On a normal night, someone would lean out a window and wave another driver through. Someone would sigh, point, shrug, or pull a quick U-turn. Here, the line simply grew. It had that oddly tidy feeling you get when a crowd queues up perfectly even though nobody asked them to.
No driver, no eye contact, no quick fix
People on the sidewalk tried to figure out the “why” without getting too close. The cars weren’t acting aggressive. If anything, they looked overly cautious, like they were trying hard to be good.
That’s part of the problem in moments like this. Human traffic is messy, but it’s also flexible.

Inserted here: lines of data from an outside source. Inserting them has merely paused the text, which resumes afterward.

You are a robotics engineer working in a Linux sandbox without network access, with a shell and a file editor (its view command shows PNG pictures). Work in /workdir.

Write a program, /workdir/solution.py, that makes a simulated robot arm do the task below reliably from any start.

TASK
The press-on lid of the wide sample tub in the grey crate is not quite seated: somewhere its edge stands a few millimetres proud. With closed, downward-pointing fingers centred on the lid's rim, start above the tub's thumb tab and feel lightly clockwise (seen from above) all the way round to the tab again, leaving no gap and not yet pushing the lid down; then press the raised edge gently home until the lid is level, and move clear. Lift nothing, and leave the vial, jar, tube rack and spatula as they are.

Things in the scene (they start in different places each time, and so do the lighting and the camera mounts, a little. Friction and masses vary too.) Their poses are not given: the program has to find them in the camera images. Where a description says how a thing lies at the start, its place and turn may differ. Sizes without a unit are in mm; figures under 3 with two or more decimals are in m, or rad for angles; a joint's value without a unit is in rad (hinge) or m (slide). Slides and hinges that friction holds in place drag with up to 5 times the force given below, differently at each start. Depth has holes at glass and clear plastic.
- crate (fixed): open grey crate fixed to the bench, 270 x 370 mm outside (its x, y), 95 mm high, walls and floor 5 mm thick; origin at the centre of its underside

A driver can break the pattern and go around. A passenger can hop out and ask what’s going on. A taxi driver can yell an apology and inch forward. These cars weren’t doing any of that.
Instead, the street became a quiet lesson in how much of driving is social. It’s half rules, half vibes. And when the “vibes” part disappears, everyone around it notices.
Waymo’s driverless cars stacked up in San Francisco
This wasn’t an ordinary line of cars. The vehicles were Waymo robotaxis operating in San Francisco, and multiple reports described them lining up behind one another when one stopped in the roadway.
In one widely shared moment, roughly a dozen Waymo cars appeared to bunch up, creating a blockage that looked almost too orderly. The cars didn’t fight for position or dart around. They behaved like a group that had all learned the same rule: if the one in front is stopped, you stop too.
Waymo has been running driverless ride-hailing service in parts of the city, and sightings of the cars have become normal. What felt different here was the scale and the rhythm of it—one stopped vehicle turning into a crowd of stopped vehicles, all in a row, like a copy-and-paste problem made physical.
For the people watching, the oddest detail was how familiar it looked and how unfamiliar it felt at the same time. Traffic jam scenes are common. But traffic jam scenes where the “drivers” are invisible still hit the brain like a glitch.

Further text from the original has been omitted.